Notafji has been the gardens'supervisor for ten years, staying on voluntarily since 2014 (MEE/Alex Ray)
The sound of the fast-flowing Barada river accentuates the dreamy setting beneath the walls of the Old City.
The location makes it possible to momentarily forget about the ongoing conflict beyond the Syrian capital.
Notafji has been the gardens’ supervisor for 10 years, staying on voluntarily since 2014 after a lifelong career with the Ministry of Agriculture.
The gardens, which cover more than two square kilometres, have been his solace during the violence and social upheaval.
“I have managed to protect these gardens during the crisis, and thankfully nothing has happened here,” he says.

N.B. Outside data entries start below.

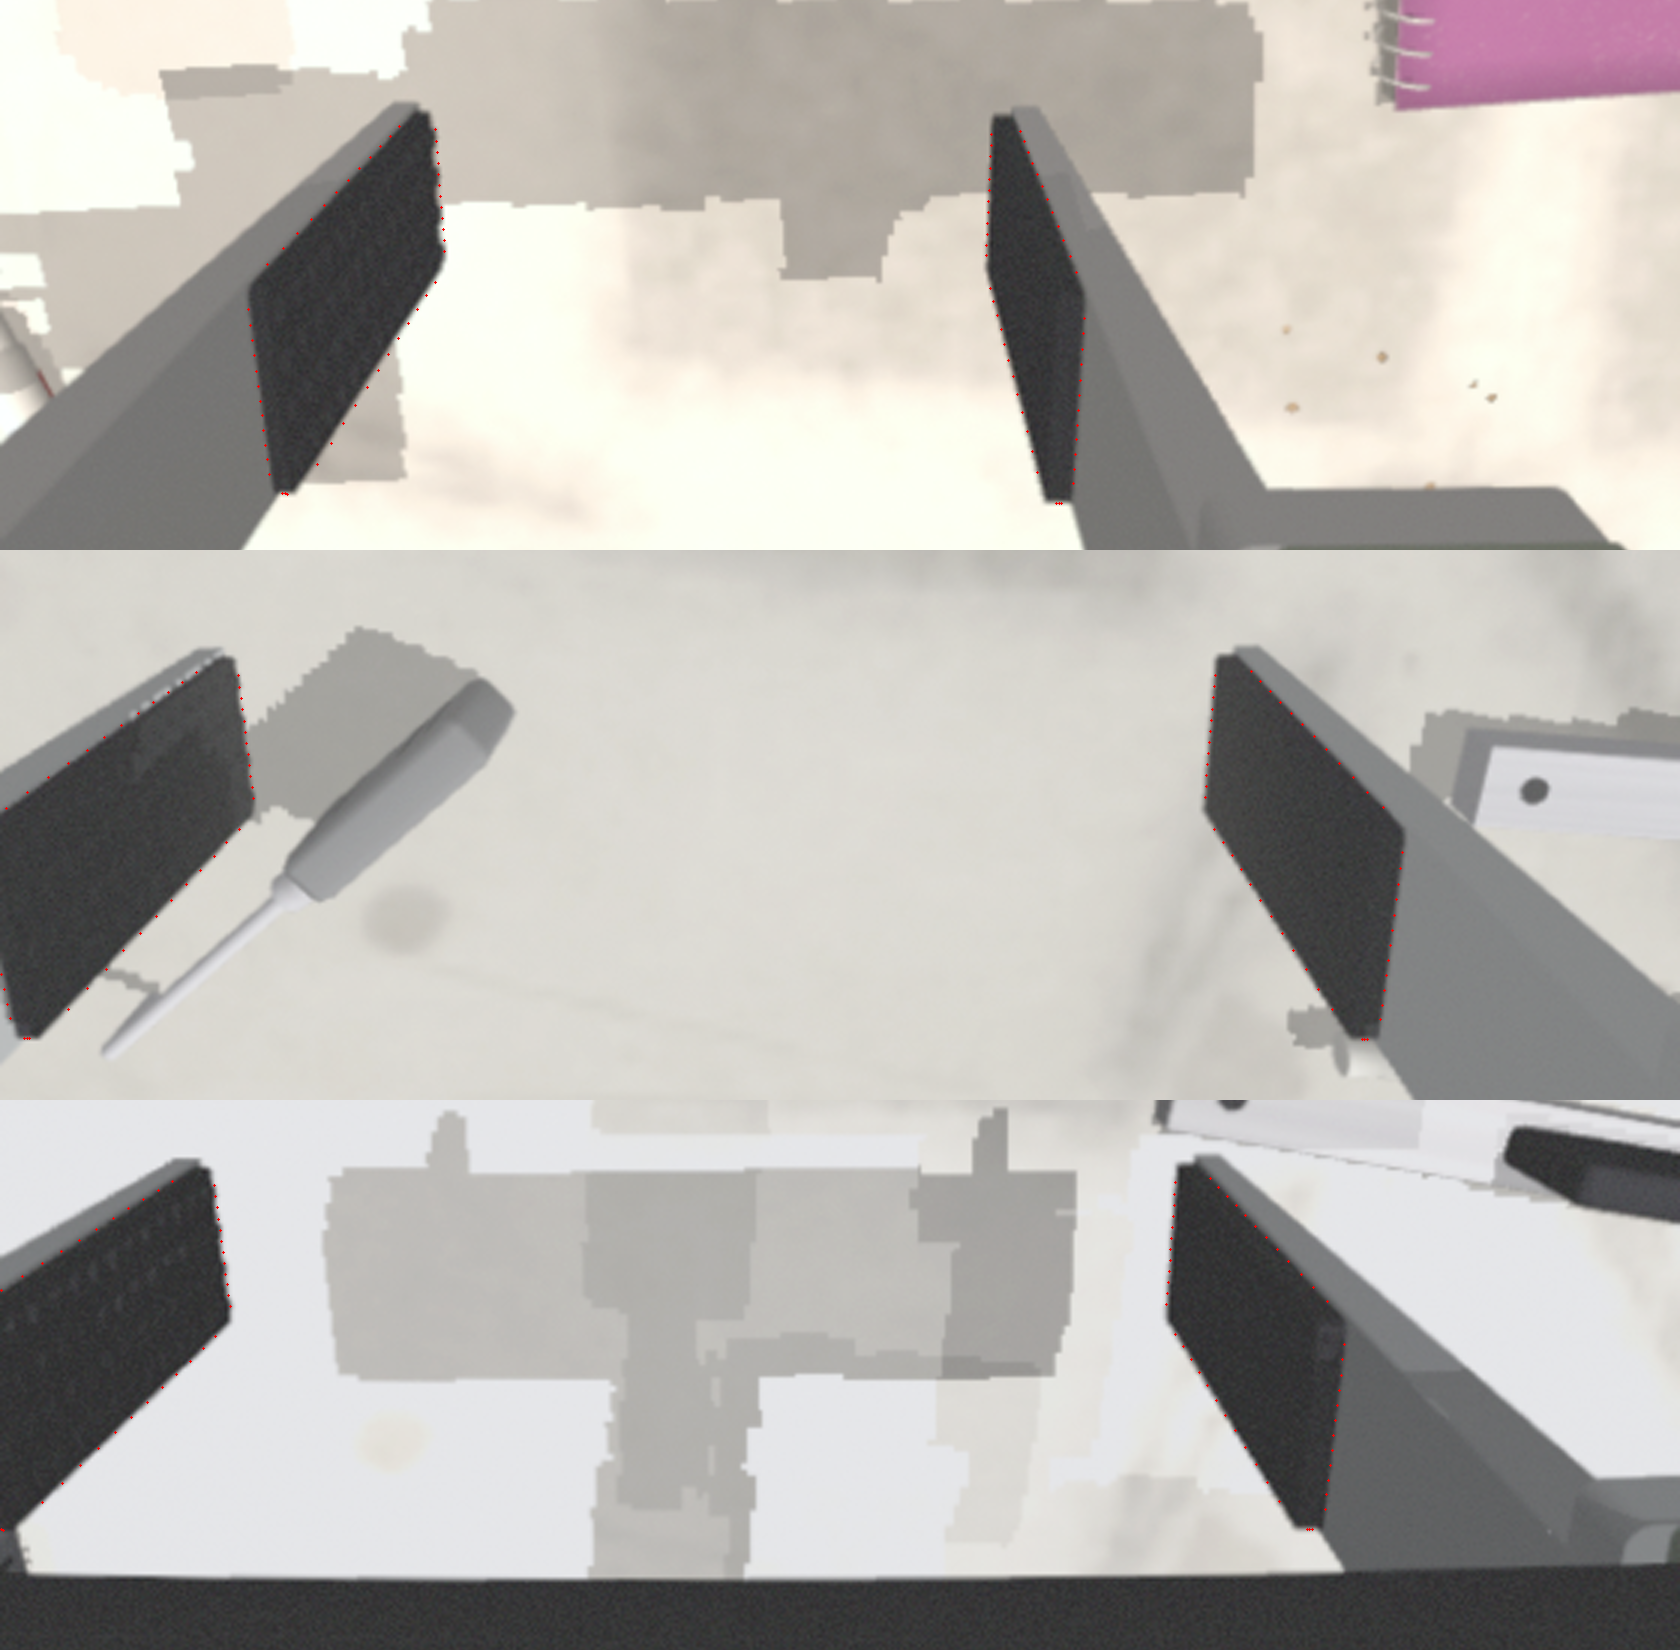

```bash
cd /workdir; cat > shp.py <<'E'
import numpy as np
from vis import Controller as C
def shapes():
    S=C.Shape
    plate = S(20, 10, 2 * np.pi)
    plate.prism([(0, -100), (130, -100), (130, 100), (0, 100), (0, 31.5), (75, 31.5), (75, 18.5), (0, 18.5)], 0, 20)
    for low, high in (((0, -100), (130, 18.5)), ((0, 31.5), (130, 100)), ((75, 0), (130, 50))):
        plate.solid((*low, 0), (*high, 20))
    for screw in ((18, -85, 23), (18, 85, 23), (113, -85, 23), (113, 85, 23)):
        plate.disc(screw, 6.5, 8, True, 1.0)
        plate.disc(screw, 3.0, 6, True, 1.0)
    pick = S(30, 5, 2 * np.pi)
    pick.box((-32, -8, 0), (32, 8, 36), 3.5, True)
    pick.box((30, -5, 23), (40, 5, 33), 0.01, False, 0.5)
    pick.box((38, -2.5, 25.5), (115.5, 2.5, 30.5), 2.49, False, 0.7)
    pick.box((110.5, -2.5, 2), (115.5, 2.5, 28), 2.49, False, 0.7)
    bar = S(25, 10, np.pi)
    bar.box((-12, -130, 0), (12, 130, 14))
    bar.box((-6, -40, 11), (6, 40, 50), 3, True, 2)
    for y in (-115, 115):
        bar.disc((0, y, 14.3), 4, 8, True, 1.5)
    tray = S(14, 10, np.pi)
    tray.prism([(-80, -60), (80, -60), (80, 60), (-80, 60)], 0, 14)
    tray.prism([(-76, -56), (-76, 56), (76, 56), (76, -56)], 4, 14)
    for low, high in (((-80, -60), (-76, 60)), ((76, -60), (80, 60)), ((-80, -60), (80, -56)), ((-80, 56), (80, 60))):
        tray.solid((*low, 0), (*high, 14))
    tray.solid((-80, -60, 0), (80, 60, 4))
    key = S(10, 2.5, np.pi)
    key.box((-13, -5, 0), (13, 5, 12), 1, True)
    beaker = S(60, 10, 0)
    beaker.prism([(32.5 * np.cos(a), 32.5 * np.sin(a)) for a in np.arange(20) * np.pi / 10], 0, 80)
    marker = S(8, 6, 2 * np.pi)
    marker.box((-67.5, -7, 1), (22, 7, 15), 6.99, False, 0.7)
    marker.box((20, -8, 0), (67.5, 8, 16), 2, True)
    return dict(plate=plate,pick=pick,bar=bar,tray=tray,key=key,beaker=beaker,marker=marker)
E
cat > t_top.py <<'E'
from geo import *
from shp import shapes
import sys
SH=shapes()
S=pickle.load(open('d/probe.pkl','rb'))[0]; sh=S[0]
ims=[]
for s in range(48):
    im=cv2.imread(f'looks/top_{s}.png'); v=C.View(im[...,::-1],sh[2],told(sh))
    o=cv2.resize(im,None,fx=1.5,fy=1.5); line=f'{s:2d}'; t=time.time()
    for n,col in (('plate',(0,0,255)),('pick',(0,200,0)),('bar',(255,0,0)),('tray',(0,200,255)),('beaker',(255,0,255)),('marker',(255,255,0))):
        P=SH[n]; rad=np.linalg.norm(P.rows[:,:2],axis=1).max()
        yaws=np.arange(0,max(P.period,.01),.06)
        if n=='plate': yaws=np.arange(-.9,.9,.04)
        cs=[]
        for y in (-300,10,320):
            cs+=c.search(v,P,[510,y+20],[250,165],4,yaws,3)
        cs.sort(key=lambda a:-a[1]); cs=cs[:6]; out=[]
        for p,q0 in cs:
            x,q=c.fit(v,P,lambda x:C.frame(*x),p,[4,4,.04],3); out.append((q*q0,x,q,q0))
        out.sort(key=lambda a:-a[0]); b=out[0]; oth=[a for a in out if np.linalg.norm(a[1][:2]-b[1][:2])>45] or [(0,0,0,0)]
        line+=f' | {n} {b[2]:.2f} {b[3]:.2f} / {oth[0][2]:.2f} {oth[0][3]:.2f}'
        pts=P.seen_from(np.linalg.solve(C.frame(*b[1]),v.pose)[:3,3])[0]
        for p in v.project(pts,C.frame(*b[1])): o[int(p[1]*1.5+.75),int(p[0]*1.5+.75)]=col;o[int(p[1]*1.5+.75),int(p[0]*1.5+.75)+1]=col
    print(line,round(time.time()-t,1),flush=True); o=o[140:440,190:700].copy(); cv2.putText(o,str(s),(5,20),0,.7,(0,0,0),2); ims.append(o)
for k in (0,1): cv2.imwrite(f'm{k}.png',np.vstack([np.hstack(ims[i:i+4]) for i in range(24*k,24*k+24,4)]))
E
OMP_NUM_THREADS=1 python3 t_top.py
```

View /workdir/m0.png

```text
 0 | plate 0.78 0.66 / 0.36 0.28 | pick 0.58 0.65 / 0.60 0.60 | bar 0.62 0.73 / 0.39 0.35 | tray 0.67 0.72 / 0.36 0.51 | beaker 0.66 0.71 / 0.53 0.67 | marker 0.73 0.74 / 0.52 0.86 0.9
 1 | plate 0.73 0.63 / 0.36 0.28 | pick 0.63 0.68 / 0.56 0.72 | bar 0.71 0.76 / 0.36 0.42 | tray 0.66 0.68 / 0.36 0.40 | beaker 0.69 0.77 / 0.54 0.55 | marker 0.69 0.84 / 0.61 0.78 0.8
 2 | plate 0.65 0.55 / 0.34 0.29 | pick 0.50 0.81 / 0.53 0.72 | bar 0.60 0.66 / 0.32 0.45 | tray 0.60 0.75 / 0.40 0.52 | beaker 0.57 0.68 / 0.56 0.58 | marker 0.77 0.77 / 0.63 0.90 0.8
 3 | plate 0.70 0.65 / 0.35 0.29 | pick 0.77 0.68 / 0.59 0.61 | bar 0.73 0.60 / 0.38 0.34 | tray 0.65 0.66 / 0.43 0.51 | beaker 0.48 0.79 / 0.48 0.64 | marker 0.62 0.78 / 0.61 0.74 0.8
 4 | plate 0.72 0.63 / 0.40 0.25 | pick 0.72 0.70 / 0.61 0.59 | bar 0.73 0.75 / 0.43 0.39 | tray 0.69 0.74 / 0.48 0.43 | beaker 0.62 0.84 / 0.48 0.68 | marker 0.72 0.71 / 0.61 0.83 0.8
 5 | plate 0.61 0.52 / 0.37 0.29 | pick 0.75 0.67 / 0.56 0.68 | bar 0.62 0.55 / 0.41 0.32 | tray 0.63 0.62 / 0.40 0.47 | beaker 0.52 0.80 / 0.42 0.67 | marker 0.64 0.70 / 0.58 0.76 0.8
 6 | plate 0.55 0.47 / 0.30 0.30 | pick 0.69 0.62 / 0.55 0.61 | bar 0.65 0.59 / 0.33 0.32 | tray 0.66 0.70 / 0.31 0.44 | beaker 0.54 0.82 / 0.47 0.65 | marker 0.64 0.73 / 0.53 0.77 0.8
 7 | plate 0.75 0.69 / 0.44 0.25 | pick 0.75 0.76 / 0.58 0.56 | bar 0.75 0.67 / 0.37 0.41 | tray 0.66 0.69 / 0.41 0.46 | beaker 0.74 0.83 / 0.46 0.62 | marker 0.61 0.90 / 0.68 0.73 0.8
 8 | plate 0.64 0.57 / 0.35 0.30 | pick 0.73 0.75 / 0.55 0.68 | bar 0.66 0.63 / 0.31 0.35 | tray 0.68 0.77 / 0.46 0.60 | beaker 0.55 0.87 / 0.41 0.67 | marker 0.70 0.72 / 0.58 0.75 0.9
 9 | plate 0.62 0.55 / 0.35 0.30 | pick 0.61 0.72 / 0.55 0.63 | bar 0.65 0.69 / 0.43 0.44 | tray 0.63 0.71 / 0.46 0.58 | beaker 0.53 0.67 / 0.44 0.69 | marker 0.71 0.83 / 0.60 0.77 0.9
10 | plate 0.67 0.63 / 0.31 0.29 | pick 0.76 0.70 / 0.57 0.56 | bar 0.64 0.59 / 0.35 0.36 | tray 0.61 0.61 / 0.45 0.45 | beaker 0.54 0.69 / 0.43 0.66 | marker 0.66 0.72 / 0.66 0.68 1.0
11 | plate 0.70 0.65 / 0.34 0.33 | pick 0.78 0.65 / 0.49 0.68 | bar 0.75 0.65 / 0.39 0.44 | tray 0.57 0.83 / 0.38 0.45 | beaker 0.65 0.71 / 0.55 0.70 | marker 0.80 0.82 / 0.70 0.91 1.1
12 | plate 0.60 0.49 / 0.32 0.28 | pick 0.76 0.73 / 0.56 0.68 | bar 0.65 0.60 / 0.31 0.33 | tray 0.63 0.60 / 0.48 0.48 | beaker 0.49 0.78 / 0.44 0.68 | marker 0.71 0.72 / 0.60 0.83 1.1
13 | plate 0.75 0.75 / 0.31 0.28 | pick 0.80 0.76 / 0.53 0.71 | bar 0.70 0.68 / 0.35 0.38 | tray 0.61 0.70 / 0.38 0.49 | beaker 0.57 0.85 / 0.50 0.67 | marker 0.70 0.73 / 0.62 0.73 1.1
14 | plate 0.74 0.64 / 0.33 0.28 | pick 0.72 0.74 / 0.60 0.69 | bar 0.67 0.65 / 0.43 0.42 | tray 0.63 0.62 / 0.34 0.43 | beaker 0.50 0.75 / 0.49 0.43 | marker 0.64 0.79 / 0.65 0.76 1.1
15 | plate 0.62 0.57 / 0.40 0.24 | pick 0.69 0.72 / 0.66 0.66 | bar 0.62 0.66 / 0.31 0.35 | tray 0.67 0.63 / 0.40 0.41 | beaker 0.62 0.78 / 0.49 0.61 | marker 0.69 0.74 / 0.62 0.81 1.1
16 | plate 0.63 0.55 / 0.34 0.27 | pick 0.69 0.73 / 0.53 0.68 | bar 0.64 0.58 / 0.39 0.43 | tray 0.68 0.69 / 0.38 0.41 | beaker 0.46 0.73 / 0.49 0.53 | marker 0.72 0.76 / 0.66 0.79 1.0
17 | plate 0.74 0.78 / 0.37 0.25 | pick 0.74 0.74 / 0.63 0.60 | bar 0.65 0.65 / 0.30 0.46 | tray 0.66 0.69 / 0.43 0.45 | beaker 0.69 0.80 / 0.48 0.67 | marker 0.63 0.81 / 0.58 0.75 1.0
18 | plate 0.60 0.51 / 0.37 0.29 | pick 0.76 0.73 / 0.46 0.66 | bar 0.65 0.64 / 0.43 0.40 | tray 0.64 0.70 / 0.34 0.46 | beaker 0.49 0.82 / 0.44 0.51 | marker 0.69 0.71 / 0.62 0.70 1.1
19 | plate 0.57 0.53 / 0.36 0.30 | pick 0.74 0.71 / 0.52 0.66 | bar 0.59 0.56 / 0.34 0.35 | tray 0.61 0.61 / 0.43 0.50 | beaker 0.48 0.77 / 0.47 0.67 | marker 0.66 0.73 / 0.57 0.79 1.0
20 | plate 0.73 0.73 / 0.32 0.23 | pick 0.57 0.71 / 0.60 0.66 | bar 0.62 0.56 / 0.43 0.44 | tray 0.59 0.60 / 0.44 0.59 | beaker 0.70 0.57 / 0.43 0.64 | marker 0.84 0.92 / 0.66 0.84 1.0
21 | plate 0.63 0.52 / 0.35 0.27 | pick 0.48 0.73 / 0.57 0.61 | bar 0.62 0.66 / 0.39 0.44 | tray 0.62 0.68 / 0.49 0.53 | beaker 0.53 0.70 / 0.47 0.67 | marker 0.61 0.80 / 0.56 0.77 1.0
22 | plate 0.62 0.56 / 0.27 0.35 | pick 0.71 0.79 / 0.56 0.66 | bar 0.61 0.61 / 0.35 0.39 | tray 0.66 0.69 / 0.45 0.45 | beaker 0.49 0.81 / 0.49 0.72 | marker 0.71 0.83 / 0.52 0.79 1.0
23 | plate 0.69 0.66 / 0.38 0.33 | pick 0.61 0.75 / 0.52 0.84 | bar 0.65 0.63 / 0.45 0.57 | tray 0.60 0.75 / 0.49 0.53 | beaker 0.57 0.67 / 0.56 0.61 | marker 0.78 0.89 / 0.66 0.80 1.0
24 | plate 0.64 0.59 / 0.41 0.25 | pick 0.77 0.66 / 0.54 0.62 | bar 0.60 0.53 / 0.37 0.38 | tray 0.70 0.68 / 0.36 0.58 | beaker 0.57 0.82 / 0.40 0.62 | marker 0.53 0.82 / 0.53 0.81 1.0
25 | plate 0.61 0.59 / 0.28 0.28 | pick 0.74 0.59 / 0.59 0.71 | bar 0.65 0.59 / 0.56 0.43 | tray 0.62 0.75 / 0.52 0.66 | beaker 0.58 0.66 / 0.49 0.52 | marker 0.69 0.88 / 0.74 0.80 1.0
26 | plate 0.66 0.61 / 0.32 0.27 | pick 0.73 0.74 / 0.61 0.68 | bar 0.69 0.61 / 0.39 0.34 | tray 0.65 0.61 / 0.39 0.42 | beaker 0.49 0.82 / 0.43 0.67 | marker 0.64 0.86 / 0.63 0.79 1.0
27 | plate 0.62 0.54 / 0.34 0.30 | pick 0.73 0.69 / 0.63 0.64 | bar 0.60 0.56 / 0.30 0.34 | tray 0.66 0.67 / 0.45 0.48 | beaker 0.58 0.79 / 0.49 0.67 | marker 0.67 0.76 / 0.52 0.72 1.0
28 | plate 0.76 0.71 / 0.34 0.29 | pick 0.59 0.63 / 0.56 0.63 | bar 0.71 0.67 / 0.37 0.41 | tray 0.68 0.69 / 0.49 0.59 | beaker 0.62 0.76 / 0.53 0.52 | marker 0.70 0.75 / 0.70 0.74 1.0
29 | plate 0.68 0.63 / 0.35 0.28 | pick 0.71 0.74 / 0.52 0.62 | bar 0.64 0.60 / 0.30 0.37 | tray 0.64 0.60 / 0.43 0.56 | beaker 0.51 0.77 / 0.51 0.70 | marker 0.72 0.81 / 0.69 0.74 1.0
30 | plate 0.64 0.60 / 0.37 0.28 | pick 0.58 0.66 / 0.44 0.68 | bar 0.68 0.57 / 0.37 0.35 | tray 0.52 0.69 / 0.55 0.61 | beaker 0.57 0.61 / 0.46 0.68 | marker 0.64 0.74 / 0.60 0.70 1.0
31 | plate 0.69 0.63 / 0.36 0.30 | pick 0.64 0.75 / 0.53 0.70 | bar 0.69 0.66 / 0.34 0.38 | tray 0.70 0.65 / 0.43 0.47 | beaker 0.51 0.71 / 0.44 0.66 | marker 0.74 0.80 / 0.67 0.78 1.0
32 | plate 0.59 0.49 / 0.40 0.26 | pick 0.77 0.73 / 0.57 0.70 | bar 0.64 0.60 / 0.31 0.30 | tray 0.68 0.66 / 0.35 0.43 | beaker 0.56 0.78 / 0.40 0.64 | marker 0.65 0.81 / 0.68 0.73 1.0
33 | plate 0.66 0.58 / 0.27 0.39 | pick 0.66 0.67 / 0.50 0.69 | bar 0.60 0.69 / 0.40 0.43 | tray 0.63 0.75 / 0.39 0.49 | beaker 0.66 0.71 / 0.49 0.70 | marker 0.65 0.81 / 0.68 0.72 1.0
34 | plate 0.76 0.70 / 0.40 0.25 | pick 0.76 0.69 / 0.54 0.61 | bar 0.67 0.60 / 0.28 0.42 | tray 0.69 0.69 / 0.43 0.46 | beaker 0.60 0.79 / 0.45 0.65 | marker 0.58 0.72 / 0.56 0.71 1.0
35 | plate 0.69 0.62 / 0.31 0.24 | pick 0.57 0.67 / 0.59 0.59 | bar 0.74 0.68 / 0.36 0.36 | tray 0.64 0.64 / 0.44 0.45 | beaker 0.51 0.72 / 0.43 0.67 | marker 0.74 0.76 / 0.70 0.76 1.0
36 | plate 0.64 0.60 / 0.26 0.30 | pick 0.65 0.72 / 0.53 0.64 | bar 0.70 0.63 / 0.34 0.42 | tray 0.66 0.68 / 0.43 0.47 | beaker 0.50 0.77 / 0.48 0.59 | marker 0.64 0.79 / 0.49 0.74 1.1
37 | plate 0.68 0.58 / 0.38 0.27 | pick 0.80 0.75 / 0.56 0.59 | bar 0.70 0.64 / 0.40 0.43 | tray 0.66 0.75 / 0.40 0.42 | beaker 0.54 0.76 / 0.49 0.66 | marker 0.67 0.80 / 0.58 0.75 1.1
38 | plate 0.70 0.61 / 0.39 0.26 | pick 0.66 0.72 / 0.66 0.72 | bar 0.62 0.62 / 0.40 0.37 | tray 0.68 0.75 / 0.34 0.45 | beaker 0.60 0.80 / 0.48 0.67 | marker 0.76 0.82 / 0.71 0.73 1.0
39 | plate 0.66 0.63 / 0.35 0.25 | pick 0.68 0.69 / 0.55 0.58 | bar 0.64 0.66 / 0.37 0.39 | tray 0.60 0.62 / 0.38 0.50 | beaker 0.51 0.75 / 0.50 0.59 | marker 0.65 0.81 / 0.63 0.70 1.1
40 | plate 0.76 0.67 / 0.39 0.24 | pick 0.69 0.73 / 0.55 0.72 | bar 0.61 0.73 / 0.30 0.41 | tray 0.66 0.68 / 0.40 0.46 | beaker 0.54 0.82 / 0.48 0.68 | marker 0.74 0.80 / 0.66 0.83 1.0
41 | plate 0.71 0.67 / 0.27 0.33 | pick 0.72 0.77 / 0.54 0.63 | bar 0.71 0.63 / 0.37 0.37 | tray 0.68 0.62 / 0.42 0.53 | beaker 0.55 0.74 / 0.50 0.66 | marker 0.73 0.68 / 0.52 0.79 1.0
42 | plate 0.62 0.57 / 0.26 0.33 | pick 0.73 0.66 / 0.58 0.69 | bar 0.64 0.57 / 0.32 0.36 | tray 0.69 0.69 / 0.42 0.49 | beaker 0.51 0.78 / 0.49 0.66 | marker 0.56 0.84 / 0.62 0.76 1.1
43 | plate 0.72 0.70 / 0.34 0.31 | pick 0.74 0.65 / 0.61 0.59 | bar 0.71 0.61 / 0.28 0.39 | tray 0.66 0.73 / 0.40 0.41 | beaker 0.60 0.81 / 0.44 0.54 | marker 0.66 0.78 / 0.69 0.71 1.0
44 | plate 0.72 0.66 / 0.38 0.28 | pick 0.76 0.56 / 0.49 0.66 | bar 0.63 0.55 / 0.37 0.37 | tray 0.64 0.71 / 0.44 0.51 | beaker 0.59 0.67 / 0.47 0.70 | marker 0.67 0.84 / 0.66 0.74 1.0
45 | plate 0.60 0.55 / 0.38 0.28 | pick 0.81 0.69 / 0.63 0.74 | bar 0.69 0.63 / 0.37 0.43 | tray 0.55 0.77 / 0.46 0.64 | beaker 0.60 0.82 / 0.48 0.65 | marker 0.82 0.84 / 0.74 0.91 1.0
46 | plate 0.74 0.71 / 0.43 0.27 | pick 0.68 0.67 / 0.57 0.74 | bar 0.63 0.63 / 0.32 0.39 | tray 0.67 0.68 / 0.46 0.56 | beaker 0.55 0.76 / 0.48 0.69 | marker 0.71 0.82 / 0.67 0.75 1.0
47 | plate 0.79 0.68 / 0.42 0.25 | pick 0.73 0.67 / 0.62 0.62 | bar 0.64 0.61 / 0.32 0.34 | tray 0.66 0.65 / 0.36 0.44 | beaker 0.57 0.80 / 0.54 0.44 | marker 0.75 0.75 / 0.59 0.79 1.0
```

But he is dismayed by the disregard for the environment shown by visitors. “People these days are not like they used to be. They are more selfish and lack respect,” he says.
Syria fights waste
The gardens were established a decade before the war in 2001 by the Syrian Environment Association (SEA), using land donated by the Damascus Municipality and with financial support from the Swiss government.
Up until 2011, SEA – along with SEPS (the Syrian Environmental Protection Society) – ran projects that are still regarded as ground-breaking for the region, including converting plastic bags into artwork and furniture, paper recycling and improving municipal waste management.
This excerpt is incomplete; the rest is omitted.